11. Confidentiality, Data Protection, Reference Information
11.1 CC commits to maintaining confidentiality regarding all business, operational, and private matters of the client that come to its knowledge during the execution of the contract. Documents provided to CC for contract execution will be carefully stored and protected from unauthorized third-party access. There is no obligation to maintain confidentiality if the execution of the contracted services would not be possible without the publication of business information about the client and its products or business ideas, such as in commissioned reports or market tests. However, in such cases, the client retains the right to issue instructions to CC regarding the scope of publication.
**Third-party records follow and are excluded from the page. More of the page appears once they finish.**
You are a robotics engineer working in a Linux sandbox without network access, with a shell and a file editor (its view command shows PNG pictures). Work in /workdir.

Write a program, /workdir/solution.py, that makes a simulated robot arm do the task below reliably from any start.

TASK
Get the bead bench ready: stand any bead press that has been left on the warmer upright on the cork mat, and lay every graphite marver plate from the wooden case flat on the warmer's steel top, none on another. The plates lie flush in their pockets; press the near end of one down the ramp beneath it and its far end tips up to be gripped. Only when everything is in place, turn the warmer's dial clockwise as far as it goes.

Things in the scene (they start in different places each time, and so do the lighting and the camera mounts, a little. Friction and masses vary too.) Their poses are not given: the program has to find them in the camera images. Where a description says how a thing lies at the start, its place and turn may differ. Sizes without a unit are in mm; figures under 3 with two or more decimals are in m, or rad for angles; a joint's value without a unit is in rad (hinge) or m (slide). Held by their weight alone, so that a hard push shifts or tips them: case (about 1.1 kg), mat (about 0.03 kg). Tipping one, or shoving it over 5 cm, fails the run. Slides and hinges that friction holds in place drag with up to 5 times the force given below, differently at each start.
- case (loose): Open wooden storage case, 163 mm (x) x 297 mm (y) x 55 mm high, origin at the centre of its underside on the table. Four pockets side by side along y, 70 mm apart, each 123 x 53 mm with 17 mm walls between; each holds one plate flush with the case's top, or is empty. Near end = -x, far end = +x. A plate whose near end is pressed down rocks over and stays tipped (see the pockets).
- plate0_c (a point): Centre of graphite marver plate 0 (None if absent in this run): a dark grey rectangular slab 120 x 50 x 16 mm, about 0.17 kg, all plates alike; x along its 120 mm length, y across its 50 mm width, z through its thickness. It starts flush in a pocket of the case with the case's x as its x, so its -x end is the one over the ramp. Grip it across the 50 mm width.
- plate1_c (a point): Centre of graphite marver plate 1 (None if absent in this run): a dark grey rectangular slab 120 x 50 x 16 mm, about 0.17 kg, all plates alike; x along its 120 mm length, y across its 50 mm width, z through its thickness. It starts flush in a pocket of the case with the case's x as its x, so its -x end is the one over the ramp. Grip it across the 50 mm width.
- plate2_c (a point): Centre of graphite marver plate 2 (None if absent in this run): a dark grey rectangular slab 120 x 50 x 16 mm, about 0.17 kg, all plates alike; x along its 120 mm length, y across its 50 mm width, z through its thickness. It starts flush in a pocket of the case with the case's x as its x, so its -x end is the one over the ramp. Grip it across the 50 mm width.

11.2 CC is entitled to collect, store, and process the client's data during the term of the contractual relationship within the purpose of the contract or have it processed by third parties. If and to the extent that personal data is collected, stored, and processed, CC will comply with data protection regulations (General Data Protection Regulation, Federal Data Protection Act).
11.3 CC is entitled to mention the client's company name as part of standard reference information without disclosing details of the contractual consulting services, unless the client objects.
12. Non-solicitation Clause
12.1 The client agrees not to poach employees or other consultants from CC.
12.2 The non-solicitation clause in section 12.1 applies for the duration of the contract between the client and CC, and for an additional two (2) years after its termination.
13. Retention and Return of Documents
13.1 CC will retain documents provided by the client for the purpose of executing the contract for a period of three (3) years from the conclusion of the contract, unless legal provisions require a longer retention period. If the fee has been fully paid, CC is obliged to return the documents to the client upon request.
13.2 CC is entitled to make copies of the documents to be returned to the client and retain them for proof purposes.
14. Term, Termination
14.1 If a contract for consulting and/or services is concluded for a fixed term between CC and the client, it cannot be terminated early. A contract concluded for an indefinite term may be terminated by either party with one month’s notice to the end of a calendar month.
14.2 The right of the parties to terminate the contract for cause remains unaffected by the above provisions.
14.3 Terminations must always be made in writing to be effective.
15. Final Provisions
15.1 The contract is governed by German law. If the client is a merchant, a legal entity under public law, or a public law special fund, the exclusive jurisdiction for any disputes arising from and in connection with the contract is Hannover.
15.2 The place of performance for all services by CC and payments to CC is Hannover.
15.3 These General Terms and Conditions remain binding even if individual provisions are legally ineffective. This does not apply if retaining the remaining provisions would result in unreasonable hardship for one party.